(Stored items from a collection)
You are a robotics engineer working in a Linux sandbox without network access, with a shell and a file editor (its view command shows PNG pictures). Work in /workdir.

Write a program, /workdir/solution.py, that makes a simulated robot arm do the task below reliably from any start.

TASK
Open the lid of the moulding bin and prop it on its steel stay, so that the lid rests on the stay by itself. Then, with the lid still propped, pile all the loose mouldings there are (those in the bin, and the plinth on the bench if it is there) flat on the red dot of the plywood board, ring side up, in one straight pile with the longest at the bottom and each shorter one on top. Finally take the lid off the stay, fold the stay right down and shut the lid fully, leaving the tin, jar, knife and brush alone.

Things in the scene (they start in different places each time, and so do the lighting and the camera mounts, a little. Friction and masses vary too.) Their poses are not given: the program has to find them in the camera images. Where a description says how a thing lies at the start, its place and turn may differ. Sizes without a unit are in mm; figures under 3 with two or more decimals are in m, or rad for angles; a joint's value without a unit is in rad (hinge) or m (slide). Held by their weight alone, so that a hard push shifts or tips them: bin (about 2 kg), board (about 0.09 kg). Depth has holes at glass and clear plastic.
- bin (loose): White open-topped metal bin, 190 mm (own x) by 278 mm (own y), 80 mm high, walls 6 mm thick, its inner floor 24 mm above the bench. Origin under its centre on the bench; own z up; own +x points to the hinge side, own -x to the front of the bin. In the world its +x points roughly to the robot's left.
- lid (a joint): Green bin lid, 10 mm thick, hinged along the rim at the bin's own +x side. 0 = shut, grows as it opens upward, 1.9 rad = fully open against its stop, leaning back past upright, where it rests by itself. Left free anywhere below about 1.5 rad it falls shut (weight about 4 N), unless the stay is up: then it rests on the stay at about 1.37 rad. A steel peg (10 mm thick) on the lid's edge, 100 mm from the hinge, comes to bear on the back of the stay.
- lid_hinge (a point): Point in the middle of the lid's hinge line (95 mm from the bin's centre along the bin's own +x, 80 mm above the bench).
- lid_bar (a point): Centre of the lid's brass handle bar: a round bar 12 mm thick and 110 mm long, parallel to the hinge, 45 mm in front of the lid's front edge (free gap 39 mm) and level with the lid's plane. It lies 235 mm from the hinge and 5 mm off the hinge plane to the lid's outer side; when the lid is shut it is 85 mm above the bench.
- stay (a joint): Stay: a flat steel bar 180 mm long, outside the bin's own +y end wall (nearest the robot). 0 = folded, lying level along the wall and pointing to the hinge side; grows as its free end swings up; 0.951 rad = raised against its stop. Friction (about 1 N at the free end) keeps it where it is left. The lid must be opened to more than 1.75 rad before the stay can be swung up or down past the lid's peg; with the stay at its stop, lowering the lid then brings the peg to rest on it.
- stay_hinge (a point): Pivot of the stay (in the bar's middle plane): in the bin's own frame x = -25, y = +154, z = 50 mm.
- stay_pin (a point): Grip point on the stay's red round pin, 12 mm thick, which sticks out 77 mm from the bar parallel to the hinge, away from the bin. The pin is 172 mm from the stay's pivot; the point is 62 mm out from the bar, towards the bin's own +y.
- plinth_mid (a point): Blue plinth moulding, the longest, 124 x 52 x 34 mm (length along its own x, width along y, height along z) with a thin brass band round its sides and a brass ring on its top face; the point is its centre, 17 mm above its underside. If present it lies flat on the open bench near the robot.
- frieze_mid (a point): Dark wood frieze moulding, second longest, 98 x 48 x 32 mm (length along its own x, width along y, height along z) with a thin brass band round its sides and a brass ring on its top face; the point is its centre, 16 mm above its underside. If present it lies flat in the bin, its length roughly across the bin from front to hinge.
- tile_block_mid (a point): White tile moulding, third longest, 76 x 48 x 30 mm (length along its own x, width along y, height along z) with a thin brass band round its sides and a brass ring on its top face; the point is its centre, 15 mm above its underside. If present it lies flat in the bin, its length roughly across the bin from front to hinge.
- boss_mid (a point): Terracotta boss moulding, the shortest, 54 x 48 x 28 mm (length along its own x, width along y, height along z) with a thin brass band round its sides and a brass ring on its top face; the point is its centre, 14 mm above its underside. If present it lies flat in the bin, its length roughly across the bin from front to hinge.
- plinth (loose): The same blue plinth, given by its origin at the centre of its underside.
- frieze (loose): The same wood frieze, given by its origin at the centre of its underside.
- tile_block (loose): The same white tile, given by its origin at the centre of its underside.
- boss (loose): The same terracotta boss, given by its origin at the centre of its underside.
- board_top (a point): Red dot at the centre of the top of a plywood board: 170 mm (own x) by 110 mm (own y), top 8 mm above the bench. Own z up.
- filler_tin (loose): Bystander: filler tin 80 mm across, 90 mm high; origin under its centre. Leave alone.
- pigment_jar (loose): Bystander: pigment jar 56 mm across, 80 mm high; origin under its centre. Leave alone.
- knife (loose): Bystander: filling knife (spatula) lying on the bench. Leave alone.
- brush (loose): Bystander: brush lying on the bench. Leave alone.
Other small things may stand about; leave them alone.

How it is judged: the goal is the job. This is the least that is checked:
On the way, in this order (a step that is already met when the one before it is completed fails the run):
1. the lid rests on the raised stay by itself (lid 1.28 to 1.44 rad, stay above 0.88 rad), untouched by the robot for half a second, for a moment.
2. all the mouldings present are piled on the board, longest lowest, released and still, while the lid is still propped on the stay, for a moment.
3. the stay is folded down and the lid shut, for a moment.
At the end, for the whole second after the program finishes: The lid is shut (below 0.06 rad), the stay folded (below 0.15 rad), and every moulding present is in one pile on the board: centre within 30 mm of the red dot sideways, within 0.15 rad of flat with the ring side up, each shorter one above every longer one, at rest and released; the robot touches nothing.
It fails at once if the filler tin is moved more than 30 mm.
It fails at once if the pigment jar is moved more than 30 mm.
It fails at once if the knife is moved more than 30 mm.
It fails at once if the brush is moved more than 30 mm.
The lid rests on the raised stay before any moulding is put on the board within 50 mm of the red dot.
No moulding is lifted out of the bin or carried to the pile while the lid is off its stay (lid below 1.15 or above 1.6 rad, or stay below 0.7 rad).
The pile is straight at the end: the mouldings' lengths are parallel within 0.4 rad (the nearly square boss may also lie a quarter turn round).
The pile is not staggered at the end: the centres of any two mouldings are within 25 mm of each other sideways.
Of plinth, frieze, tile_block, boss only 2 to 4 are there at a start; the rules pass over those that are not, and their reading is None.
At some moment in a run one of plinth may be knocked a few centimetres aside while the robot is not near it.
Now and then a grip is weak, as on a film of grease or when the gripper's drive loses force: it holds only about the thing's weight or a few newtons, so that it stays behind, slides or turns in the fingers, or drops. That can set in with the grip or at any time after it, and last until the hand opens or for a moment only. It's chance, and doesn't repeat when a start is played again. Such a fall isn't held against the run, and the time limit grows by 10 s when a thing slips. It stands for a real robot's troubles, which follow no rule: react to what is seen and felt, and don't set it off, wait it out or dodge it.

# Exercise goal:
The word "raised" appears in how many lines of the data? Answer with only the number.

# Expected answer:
3